There is a difference between wanting things to be more expensive and accepting that this may happen as part of the trade-off being made. Specially so if the idea is that this type of policy could potentially eliminate the concentration of power on the hands of a few conglomerates and create an incentive for automation and to eliminate "bullshit jobs".
> I would love to buy things made locally but that is just not possible with your 150 people limit
Why? Go to any farmers market, is there any step on the production chain that requires 150 people? Do you think (e.g) a municipal ISP to serve 10-20k people can't be operated with less than 150 people? Can't we buy fabric and materials (from small scale producers) and have a small textile manufacturing co-op making clothes?

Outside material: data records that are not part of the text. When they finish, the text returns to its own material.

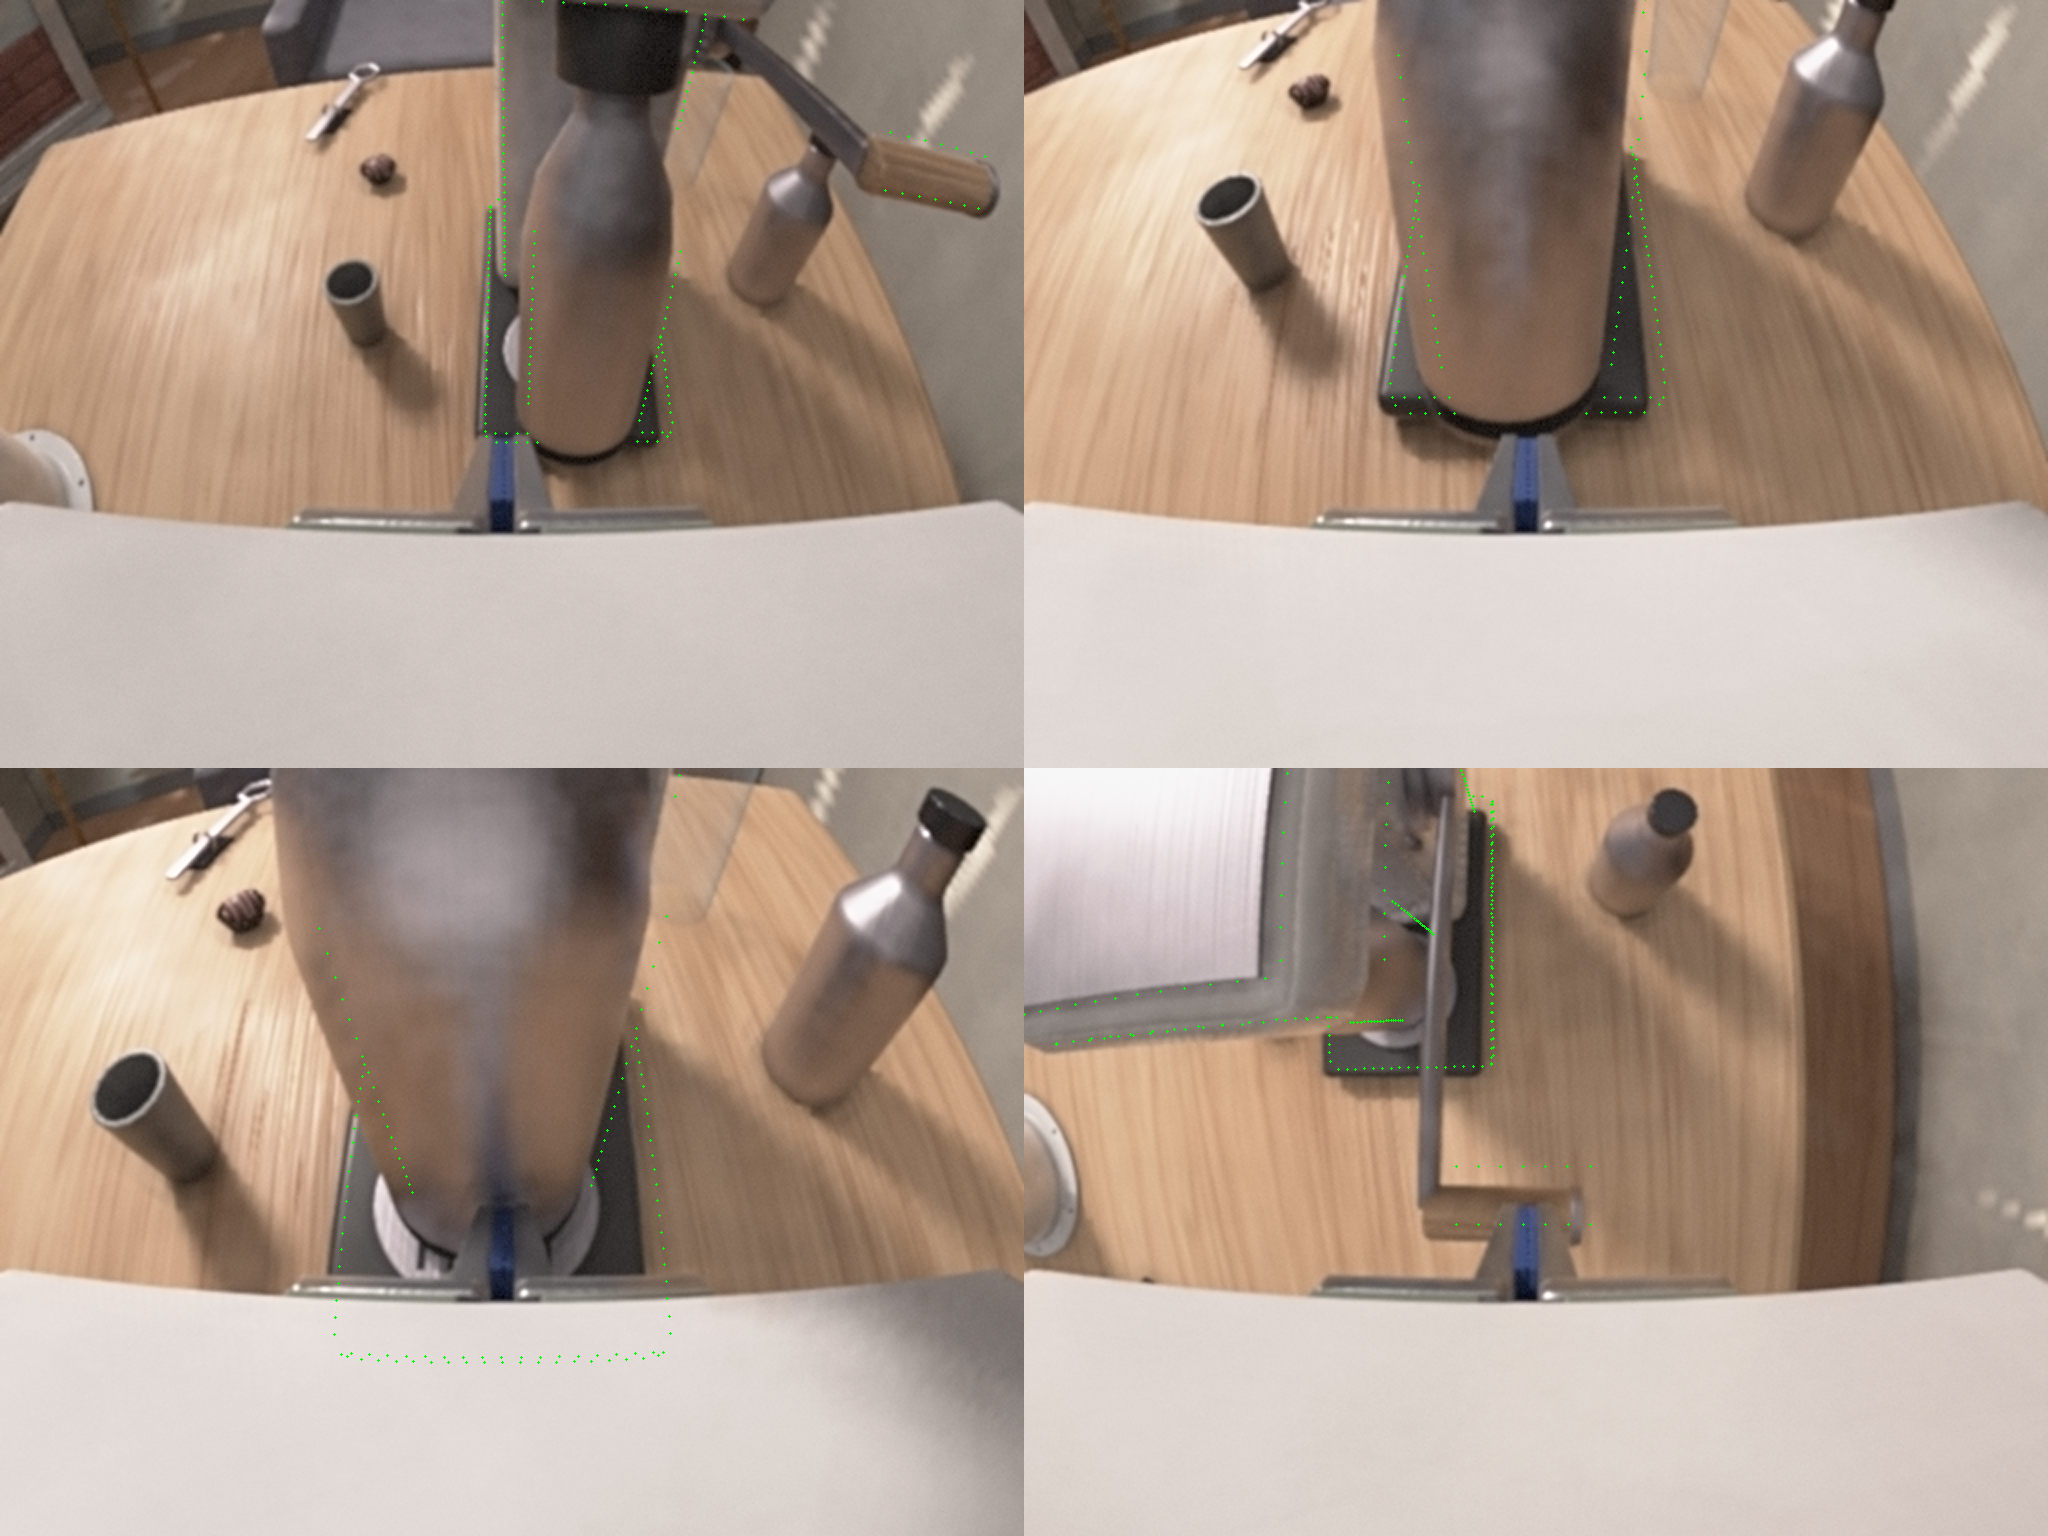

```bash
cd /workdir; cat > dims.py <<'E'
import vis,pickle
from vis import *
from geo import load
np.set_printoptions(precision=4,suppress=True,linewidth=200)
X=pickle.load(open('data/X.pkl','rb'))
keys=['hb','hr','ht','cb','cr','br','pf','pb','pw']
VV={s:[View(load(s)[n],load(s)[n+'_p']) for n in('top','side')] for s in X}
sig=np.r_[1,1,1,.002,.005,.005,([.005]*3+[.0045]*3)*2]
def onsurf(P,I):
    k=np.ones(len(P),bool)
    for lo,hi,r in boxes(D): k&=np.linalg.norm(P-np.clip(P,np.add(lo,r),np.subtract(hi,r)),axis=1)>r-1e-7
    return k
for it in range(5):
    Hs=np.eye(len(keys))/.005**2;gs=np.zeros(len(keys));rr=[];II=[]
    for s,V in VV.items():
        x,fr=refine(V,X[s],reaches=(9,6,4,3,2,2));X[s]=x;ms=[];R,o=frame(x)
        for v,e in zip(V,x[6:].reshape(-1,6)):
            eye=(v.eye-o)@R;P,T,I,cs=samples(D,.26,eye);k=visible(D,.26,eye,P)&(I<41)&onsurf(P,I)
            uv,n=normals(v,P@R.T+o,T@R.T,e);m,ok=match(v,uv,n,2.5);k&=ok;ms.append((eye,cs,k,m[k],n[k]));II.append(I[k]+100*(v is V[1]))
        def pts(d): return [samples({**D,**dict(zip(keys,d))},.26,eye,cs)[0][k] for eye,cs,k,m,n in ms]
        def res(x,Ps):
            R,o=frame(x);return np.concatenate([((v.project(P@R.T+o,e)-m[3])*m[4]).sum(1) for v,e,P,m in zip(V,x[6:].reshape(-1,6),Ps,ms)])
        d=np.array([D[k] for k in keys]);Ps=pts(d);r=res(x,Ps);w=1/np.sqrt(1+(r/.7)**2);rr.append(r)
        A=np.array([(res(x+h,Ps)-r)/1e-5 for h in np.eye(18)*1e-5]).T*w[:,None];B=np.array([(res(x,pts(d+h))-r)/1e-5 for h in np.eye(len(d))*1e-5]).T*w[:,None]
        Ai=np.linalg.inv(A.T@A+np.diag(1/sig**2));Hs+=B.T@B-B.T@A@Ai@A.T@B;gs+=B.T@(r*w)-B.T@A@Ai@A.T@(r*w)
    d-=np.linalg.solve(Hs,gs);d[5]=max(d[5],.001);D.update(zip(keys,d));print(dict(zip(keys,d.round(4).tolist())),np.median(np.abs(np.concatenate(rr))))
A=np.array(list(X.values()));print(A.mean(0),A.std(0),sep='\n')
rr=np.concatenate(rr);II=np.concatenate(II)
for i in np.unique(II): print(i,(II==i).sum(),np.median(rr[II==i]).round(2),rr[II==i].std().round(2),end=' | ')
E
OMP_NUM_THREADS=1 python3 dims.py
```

Also, consider that we are used to having products being completely assembled, but there is nothing stopping companies in a "human scale" economy to work as provider of components that get to be assembled by the final consumer. These components could be made by separate companies. So, instead of having "Google Assistant vs Amazon Echo vs Apple Siri", we would pick-and-choose different speakers, different software providers, different enclosures, etc. The hard work here would be one of coordination - i.e, all these companies and providers would benefit if they worked on a "AI speaker device" common standard - but once that is set in place it reduce the average company headcount. The same logic could be potentially applied to any big consumer industry: clothing, furniture, home appliances...
Finally, let's talk about the software industry. Take any big product from the big companies and you can bet that you can find a small ISV (with certainly less than 150 people) who can deliver and profitably operate an equivalent service. Even though Gmail and Outlook dominate the mass market, smaller email providers still exist and they haven't "ran out of money" and got bought out by the more successful ones. We don't need the big players to serve the population, we could have more of these ISVs acting independently (*). These ISVs would likely invest in opensource as a way to outsource as much as they can to keep their overhead low, which would lead to a even more pulverized industry.
> your ideas sound great on paper but the globalized genie is out now
Again, why? There is no magical force stopping us from preferring local products. There is nothing forcing us to consume indiscriminately. I get that "the system" is too big for any of us and that our individual actions will barely have any impact. But feeling apathetic is not a justification to just accept things as they are. You can not say "I would love to buy things locally" and blame "Capitalism" when you end up buying things at a big-box store.
(*) "Oh, but Gmail/Facebook/etc are free to the user, people won't be willing to pay for it!" Well, the argument could be that these people would either have to find a smaller provider willing to do the service for them (their employer, some non-commercial community, the tech savvy family member who wants to self-host?), or they would indeed have to learn about TANSTAAFL.
Think of a oil refinery as a monolith, and that such a mandate would enforce that you'd have to build the whole system a set of independent microservices. The industry as a whole would still employ a large number of people, but now they would be forced to coordinate through specific interfaces (the smaller business units) instead of centralizing under a larger corporation.